28/10/2013

Justiça de El Salvador trata aborto espontâneo como homicídio


PROIBIÇÃO TOTAL

País com uma das mais duras leis contra o aborto do mundo, El Salvador registra casos de mulheres que sofrem abortos espontâneos, por vezes sem saber que estavam grávidas, e são condenadas por assassinato pelo Judiciário local. A legislação entrou em vigor em 2009 e continua a receber apoio de grande parte da população, especialmente entre integrantes de grupos religiosos. Neste período, não houve qualquer tentativa de relaxamento ou revogação da lei por parte do governo. As informações são do portal UOL.

A proibição total do aborto data de 1998, ano em que foi proibida qualquer exceção, incluindo casos de estupro e problemas de formação do bebê. Além de El Salvador, o aborto é totalmente proibido em Honduras, República Dominicana, Nicarágua e no Chile. Uma pesquisa do Grupo de Cidadãos para a Descriminalização do Aborto mostrou que, entre 2000 e 2011, a Justiça de El Salvador condenou 49 mulheres pela prática de abortos, das quais 26 foram consideradas culpadas de homicídio, com penas variando de 12 a 35 anos. Em 2012, os registros indicam ao menos mais sete condenações.

Uma vítima da restrição extrema é a jovem Glenda Xiomara Cruz, de 19 anos. Em outubro de 2012, ela foi levada a um hospital com forte dor abdominal e sangramento. Após ser atendida, ela recebeu dos médicos a informação de que estava grávida — em maio, um exame de gravidez deu resultado negativo — e que tinha perdido o bebê, com tempo de gestação entre 38 e 42 semanas. O hospital a denunciou à polícia por aborto e, quatro dias após perder o filho, ela foi indiciada por homicídio doloso.

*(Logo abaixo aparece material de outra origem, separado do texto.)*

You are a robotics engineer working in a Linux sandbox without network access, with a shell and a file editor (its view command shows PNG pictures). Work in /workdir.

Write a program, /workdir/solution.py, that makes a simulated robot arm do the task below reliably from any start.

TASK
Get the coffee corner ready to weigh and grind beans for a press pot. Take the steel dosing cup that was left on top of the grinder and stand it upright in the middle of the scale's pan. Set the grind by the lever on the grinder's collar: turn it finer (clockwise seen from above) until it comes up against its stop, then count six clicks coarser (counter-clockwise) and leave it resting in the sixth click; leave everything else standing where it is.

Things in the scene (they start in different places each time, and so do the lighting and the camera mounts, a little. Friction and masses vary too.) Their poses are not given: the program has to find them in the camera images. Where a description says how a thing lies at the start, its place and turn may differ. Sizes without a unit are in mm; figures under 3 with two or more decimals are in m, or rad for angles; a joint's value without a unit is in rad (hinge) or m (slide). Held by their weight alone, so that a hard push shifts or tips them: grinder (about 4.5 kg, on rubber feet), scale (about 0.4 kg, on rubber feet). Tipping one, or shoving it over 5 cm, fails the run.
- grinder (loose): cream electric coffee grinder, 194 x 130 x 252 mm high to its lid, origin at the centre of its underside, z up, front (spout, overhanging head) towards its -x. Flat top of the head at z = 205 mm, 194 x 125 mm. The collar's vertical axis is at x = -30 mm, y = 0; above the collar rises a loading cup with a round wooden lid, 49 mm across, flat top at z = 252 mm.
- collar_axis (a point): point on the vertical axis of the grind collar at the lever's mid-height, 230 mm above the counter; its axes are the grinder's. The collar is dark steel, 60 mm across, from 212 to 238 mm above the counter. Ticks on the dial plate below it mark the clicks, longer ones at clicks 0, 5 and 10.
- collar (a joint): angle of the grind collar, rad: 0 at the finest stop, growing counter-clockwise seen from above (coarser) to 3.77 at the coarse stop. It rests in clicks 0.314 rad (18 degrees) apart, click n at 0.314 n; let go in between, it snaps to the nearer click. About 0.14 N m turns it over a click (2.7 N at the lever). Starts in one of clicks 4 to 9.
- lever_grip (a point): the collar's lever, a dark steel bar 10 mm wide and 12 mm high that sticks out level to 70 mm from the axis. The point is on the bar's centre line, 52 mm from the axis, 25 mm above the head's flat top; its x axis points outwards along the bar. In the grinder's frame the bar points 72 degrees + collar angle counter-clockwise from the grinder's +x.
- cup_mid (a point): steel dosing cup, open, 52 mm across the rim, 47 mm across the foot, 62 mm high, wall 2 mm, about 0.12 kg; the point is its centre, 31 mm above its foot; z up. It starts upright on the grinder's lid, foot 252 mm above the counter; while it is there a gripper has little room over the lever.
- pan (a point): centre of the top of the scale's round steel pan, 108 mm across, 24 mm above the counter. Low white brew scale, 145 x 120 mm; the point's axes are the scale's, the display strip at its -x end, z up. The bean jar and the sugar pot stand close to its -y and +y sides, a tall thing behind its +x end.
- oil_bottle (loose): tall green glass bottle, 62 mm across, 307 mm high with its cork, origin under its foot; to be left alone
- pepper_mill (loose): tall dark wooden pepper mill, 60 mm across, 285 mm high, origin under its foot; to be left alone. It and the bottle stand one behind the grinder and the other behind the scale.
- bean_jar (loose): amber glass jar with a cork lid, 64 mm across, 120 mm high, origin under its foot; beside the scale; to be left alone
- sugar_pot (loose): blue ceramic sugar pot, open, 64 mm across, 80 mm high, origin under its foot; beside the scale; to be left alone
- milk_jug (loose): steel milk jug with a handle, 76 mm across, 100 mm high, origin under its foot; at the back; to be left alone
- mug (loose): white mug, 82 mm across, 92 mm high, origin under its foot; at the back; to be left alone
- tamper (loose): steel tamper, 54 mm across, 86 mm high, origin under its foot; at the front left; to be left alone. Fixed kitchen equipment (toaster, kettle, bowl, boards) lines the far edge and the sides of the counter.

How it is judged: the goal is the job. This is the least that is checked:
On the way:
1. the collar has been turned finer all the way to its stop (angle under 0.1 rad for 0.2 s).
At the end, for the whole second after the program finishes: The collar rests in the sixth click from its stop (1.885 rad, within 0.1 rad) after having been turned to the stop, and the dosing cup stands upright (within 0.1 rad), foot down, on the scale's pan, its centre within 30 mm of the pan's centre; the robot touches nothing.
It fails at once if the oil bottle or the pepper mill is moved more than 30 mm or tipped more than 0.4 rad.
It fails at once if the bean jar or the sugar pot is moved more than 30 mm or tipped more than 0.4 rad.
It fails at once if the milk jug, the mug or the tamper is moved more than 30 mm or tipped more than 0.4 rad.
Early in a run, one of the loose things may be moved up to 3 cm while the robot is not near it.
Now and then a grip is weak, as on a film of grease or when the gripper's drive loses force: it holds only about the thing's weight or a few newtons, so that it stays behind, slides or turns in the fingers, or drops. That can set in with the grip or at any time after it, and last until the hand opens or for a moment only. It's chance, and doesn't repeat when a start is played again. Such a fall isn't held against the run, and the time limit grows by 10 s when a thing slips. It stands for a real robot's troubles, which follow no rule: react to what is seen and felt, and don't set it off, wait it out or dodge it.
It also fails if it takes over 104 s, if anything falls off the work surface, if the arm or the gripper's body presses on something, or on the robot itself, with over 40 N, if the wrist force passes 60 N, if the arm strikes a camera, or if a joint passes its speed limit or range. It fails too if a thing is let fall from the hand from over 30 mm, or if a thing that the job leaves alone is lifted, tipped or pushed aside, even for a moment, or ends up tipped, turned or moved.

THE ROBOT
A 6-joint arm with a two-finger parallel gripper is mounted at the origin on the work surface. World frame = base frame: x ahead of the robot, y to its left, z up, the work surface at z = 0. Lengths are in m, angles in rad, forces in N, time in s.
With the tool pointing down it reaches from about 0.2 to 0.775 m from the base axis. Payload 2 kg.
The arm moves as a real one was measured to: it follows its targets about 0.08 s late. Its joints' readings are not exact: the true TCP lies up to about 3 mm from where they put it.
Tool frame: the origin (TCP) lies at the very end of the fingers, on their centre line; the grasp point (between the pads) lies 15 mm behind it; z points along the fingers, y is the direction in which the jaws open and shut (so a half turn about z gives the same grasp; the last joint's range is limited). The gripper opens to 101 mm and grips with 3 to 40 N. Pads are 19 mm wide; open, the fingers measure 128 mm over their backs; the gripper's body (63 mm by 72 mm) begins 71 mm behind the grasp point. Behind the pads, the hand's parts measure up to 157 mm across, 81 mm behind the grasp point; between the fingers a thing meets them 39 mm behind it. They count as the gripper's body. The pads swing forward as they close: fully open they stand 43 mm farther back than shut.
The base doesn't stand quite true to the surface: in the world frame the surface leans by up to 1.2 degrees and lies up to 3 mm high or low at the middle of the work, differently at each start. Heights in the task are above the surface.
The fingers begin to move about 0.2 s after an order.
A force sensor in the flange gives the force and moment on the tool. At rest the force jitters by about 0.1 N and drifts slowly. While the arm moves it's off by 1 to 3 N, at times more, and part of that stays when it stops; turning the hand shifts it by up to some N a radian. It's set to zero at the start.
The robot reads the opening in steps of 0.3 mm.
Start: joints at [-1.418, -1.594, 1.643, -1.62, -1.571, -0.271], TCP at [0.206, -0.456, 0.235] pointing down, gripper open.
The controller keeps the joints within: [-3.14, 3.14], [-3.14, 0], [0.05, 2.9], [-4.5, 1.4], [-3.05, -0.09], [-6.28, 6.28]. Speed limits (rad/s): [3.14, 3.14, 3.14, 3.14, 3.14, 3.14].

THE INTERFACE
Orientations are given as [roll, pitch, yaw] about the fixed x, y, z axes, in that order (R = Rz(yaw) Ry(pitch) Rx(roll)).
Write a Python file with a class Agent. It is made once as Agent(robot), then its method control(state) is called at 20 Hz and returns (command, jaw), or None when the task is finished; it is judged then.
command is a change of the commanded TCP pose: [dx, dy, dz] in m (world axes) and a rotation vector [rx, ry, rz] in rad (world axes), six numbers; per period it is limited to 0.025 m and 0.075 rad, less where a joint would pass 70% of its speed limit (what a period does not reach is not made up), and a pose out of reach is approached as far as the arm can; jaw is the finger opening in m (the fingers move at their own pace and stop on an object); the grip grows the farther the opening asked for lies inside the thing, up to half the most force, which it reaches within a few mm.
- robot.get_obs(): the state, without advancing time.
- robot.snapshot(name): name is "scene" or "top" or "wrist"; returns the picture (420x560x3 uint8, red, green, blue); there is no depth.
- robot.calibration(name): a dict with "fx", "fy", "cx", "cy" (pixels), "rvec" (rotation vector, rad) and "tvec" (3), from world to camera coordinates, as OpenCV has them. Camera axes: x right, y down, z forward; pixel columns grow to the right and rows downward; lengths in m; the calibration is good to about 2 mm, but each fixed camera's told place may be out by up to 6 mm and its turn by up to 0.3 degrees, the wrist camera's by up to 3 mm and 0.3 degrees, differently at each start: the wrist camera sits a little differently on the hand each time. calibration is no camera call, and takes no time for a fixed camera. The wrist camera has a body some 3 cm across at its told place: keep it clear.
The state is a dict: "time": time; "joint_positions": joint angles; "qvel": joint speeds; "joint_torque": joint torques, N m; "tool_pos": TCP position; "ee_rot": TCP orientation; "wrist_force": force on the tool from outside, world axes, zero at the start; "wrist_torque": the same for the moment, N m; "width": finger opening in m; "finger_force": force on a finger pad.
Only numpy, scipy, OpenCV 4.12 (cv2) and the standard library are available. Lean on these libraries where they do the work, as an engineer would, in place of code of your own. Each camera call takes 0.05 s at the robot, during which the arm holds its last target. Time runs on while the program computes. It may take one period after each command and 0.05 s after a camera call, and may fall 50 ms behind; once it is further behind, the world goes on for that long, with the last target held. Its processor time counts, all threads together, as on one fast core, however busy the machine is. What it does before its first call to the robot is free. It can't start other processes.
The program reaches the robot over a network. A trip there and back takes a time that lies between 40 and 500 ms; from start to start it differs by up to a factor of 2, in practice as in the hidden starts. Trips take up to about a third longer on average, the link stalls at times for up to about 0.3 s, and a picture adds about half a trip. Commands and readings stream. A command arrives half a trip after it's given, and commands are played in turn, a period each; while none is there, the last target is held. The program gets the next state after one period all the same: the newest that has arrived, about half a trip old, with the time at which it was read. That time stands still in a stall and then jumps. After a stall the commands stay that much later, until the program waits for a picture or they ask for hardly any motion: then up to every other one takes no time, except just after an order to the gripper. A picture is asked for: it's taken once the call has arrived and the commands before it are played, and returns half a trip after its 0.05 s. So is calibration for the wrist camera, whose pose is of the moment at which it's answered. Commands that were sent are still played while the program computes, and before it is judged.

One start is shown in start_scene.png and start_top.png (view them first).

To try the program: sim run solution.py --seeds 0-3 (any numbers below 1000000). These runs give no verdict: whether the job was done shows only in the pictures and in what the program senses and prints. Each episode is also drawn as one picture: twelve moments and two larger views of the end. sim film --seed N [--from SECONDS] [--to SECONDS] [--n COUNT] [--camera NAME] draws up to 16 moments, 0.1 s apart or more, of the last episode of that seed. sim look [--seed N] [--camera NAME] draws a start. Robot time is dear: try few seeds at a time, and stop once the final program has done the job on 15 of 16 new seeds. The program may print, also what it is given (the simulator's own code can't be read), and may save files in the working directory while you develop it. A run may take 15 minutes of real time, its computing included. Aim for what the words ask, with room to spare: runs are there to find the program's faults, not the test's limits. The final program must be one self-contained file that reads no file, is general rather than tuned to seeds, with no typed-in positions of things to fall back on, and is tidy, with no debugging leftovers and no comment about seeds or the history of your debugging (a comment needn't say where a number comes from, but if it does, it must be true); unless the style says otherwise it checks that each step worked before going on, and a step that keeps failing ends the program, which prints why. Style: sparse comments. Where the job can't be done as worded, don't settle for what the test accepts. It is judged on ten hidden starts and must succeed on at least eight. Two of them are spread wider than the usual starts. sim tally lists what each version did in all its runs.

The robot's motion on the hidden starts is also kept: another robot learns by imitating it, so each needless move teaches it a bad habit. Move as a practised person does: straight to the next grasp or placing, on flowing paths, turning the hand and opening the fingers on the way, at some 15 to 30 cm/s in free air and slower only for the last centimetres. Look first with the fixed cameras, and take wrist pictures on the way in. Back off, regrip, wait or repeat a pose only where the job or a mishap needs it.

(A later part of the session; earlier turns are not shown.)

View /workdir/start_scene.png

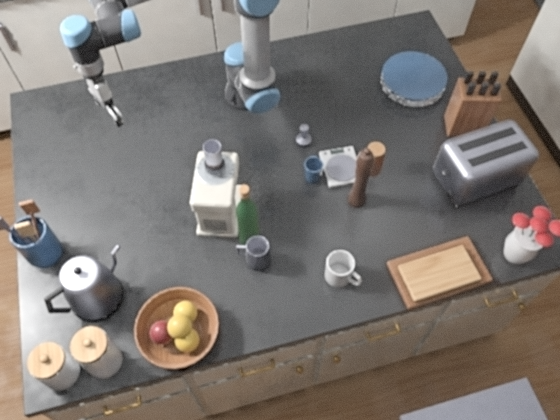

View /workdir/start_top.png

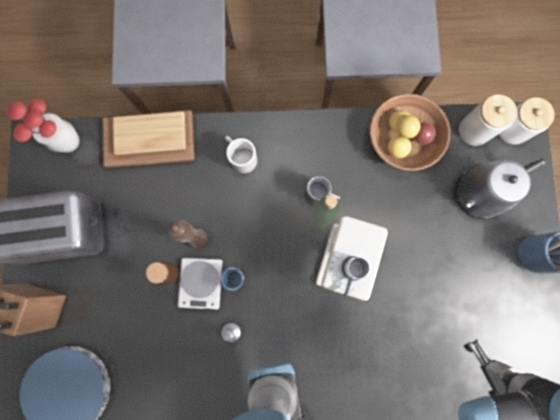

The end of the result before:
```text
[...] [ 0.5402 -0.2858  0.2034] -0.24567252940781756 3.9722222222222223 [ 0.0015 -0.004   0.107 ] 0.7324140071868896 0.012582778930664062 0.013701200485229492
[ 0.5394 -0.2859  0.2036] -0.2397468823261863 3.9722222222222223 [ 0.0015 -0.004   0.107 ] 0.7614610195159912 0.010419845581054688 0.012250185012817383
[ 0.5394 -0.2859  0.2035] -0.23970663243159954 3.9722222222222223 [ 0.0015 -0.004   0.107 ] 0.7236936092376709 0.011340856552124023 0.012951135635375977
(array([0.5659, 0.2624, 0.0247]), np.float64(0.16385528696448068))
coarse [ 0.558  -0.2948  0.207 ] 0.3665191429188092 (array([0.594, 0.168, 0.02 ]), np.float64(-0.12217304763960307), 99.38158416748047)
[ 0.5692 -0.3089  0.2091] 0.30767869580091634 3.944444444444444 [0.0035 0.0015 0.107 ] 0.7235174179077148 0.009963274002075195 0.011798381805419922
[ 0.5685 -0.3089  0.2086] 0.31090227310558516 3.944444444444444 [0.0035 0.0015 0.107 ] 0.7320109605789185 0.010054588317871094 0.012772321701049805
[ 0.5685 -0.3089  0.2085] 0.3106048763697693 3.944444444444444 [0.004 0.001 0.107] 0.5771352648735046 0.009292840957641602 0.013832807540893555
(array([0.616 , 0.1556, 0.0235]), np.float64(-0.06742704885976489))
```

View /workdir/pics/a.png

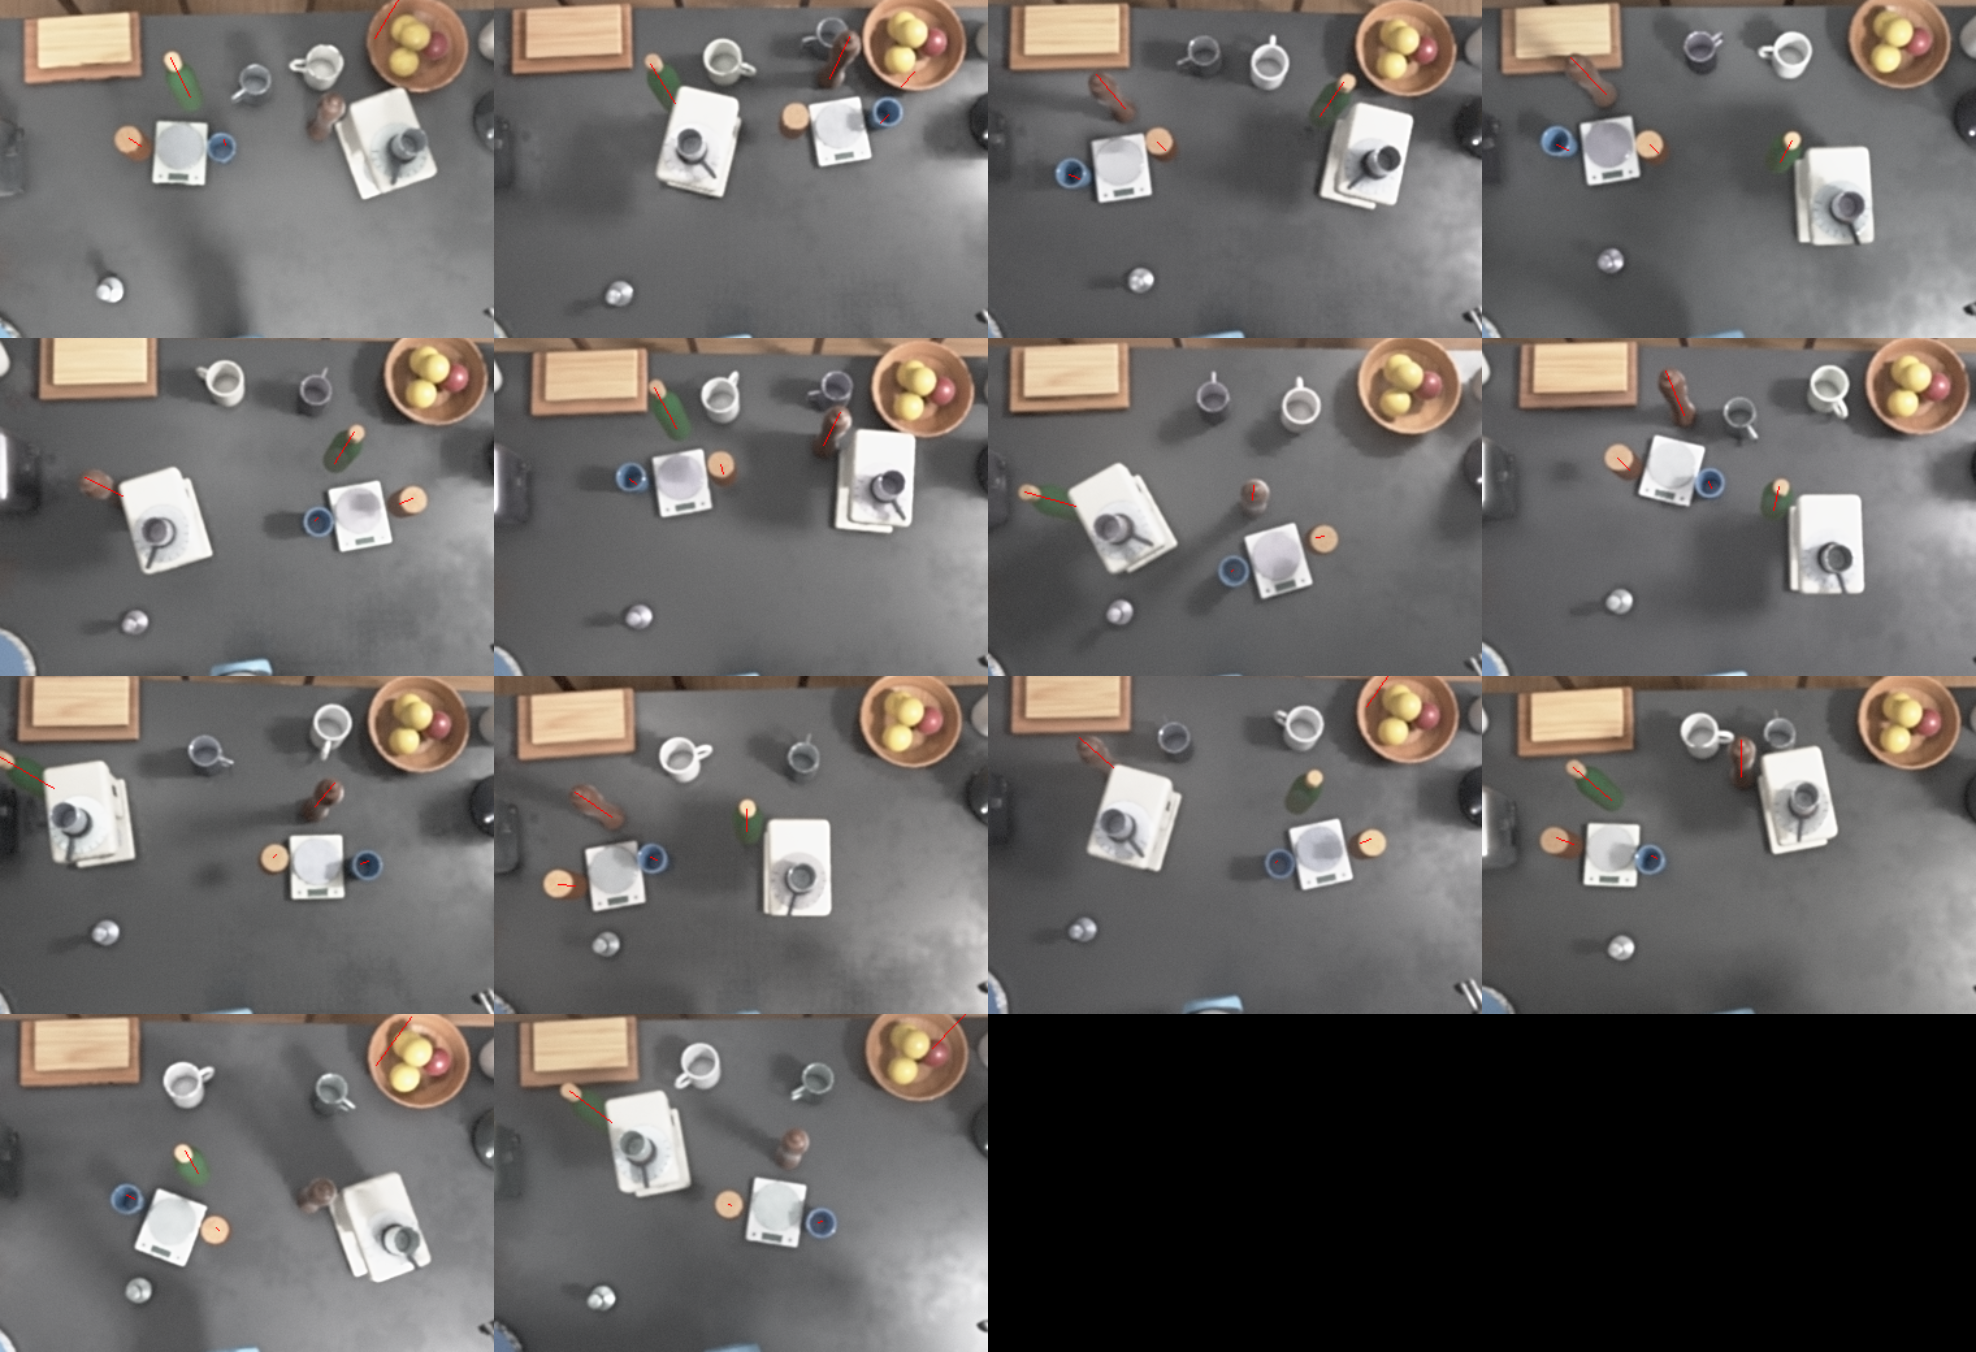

Transferida para uma penitenciária feminina na região metropolitana de San Salvador, ela aguardou julgamento até setembro deste ano. O juiz, então, decidiu que Glenda poderia ter salvado a criança, e a condenou a dez anos de prisão, pena inferior aos 50 anos que a acusação pediu. Advogado da jovem, Dennis Muñoz Estanley afirmou que ela é mais uma vítima de um sistema que condena mulheres a partir de um pressuposto de culpa. O defensor informou que o sistema é discriminatório por condenar mulheres com complicações durante a gravidez com base em provas muito fracas.

De acordo com o estudo do Grupo de Cidadãos para a Descriminalização do Aborto, as mais de 200 mulheres denunciadas têm pouca instrução, são extremamente pobres e, normalmente, solteiras. As denúncias partem de funcionários de hospitais públicos, o que explica a razão de nenhum processo por aborto ter começado no sistema privado de saúde do país latino-americano. Outro caso que serve como exemplo é o de Maria Teresa Rivera, de 28 anos.

Ela também diz que não sabia que estava grávida e não sentiu qualquer sintoma até sentir dor súbita e sangramento, no ano passado. Maria Teresa procurou um hospital público e foi denunciada à polícia por funcionários do hospital. Mesmo com provas fracas de que teria induzido o aborto, ela foi condenada a 40 anos de prisão por homicídio doloso. A base utilizada pela acusação foi o depoimento de uma amiga da mulher, que ouviu ela dizer, 11 meses antes do aborto, que poderia estar grávida.

Morena Herrera, do Grupo de Cidadãos para a Descriminalização do Aborto, afirmou que as condenações acabaram inibindo as mulheres pobres, que deixam de procurar ajuda em casos de complicações durante a gravidez. Dados coletados pelo Ministério da Saúde em 2011 indicam que o suicídio foi a maior causa de morte entre meninas e adolescentes de 10 a 19 anos, sendo que em metade dos casos a jovem estava grávida.